Potential abuse also is those who don’t care if high sp, or they use a high power alt.
If for example a crash hits the injector market and I gave up an alt to get the loan…well the loaner can keep the sp. Case of one alt its just I don’t want to plex the 5 injector deal to drain rhea/charon skills.
PLex I have is saved up since I already am in skin hell for limited time now gone while I was in WoW. What I have I keep for the next skin(s) I would not let get away lol. Not trying to feed the plex beast here. They got some money…but I ain’t that nice.
Pretty sure I will never run these again. If on the hook, market goes bad…enjoy them good sir. I didn’t lose money in the deal, probably “made” more. And you get to wait weeks to months for this rebound. PLeasure doing business with you…
You see this why in older threads famed money people in similar threads explained why they’d not laon out isk. For even t2 bpo collateral. 1 month later…a patch nerf, doctrine meta change and even a t2 ammo bpo appraised at 20 billion is now appraised at 15. That lendor lost 5 billion due to market change.
Example chosen as some think t2 bpo’s are licenses to print isk. Think it was grendel(?) or darkside(again ?) said they wouldn’t touch it with a 10 foot pole. 1 player meta or CCP made change…they lose isk.
That would be true yes.
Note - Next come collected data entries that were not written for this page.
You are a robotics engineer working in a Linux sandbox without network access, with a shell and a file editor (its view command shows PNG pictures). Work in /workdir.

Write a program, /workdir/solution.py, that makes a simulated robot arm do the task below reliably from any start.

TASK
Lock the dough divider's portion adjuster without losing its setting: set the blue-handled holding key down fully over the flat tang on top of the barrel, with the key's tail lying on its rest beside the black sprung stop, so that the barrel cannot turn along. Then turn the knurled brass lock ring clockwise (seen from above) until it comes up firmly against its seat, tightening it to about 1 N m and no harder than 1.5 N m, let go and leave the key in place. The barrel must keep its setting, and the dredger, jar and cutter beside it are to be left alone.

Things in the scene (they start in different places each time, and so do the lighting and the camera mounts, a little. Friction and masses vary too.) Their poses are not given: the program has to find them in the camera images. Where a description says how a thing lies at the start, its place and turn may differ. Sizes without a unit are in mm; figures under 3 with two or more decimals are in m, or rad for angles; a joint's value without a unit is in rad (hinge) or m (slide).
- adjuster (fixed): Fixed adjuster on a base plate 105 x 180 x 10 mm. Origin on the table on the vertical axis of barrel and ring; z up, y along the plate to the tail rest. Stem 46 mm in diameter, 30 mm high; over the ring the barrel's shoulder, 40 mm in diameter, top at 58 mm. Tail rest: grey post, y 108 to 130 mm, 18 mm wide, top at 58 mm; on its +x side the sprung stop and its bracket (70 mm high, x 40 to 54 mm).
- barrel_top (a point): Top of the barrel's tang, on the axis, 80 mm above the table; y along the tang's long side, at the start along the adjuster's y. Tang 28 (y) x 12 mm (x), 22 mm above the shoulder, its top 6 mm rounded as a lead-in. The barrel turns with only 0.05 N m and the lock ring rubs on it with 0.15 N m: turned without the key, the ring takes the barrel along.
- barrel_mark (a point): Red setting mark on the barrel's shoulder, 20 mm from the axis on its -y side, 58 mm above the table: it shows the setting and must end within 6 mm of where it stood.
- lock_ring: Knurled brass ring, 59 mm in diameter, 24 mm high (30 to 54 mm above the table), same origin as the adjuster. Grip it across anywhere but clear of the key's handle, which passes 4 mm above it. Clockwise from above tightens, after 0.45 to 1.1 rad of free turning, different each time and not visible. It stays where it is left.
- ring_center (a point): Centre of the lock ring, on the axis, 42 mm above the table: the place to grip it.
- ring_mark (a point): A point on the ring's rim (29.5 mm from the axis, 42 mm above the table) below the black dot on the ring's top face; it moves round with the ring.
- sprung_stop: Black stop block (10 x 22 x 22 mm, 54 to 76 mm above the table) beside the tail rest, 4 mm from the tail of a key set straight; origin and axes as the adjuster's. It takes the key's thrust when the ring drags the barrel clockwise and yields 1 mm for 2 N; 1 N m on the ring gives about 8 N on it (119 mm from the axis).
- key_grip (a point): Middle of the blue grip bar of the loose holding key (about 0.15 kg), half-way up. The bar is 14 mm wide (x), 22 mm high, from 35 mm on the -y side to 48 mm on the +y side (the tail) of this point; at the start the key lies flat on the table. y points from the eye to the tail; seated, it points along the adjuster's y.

The power of ISK kinda loses its meaning here, since that is what is being loaned, so you need another commodity to cover it. I’m not sure if this capping is inherently a bad thing, though.
Also true. This is more of a problem that I agree with too. One person suggested earlier that while the loan contract is active, the debtor wouldn’t actually lose the collateralized skillpoints while the loan contract is active. That may counter the issue, and I don’t see ways to abuse it so far, but I still need to think about it.
Oddly enough I didn’t think about that It should’ve been obvious. This is quite a problem of this idea. There seems to be only one solution as a basis:
The total amount of lost skillpoints from the loan contract is compensated fully without diminishing returns, when using skill injectors.
This could be abused, but there is a fix.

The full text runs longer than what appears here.